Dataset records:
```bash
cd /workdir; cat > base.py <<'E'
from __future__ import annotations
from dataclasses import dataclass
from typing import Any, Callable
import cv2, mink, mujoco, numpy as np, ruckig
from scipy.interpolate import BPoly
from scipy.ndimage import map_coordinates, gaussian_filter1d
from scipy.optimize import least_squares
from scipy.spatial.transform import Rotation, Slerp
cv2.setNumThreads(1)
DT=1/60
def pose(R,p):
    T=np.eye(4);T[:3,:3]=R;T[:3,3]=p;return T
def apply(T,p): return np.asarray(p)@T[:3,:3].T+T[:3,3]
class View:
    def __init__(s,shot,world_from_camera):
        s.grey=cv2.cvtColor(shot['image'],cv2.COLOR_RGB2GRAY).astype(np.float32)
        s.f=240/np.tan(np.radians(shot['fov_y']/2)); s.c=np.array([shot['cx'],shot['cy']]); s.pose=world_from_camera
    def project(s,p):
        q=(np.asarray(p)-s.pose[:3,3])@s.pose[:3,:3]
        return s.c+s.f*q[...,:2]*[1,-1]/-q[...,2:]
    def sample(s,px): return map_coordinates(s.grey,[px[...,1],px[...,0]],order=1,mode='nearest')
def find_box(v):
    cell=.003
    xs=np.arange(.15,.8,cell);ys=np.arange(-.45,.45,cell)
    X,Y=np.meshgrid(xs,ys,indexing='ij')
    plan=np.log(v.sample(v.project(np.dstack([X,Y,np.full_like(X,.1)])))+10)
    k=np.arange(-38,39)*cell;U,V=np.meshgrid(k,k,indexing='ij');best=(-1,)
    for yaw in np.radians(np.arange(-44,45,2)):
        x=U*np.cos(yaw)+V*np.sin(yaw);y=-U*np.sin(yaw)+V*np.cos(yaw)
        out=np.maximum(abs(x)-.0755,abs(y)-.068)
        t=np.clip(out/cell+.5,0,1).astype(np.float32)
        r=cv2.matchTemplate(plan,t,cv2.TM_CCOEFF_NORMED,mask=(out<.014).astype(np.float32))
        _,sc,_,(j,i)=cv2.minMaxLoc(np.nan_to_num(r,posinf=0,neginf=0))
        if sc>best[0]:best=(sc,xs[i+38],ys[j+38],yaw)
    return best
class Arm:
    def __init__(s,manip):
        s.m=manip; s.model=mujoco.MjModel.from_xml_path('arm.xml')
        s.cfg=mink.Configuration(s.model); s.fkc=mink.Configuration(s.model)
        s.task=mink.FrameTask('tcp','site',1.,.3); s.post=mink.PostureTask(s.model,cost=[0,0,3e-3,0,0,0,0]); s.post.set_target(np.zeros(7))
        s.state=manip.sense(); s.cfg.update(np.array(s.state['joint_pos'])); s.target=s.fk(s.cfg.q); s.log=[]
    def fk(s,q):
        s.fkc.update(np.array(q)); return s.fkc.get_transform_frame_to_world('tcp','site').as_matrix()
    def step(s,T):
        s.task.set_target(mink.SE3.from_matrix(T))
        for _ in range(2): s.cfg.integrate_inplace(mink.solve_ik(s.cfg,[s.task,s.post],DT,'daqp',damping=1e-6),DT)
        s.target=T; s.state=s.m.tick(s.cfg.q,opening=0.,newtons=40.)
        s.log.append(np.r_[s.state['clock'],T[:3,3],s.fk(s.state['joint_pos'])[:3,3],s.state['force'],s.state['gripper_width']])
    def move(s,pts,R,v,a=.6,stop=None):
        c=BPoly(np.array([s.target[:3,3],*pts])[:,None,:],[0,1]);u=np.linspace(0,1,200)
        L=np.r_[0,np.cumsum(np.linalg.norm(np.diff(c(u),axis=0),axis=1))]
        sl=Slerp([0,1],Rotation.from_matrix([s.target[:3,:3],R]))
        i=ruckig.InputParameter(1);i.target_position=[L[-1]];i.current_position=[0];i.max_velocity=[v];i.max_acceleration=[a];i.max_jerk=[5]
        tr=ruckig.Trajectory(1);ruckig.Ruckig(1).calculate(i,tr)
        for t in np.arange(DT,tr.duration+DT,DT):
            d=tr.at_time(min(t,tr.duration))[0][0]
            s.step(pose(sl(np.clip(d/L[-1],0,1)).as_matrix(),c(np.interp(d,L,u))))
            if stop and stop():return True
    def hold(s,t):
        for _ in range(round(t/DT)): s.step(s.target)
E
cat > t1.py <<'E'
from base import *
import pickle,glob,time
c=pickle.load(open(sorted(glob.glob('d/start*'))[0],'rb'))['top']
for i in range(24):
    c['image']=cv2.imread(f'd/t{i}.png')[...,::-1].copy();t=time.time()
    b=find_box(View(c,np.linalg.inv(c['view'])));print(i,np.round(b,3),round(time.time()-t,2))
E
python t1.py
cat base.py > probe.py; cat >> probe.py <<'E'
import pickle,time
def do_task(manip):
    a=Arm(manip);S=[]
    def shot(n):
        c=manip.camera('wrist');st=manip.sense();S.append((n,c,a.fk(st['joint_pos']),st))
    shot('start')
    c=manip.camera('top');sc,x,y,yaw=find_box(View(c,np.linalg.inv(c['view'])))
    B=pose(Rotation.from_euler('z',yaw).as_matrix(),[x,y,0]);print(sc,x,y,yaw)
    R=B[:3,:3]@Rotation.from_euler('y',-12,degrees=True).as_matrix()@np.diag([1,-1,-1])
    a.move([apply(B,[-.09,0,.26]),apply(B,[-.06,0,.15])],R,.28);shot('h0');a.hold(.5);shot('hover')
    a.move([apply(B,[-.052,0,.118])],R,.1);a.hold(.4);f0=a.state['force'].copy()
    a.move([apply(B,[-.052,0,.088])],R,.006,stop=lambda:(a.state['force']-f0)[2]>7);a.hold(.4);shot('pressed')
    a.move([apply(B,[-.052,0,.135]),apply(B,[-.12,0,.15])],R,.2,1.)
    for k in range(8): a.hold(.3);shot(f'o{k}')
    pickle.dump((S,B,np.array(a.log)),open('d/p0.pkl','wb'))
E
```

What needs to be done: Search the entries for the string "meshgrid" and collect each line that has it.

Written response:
    X,Y=np.meshgrid(xs,ys,indexing='ij')
    k=np.arange(-38,39)*cell;U,V=np.meshgrid(k,k,indexing='ij');best=(-1,)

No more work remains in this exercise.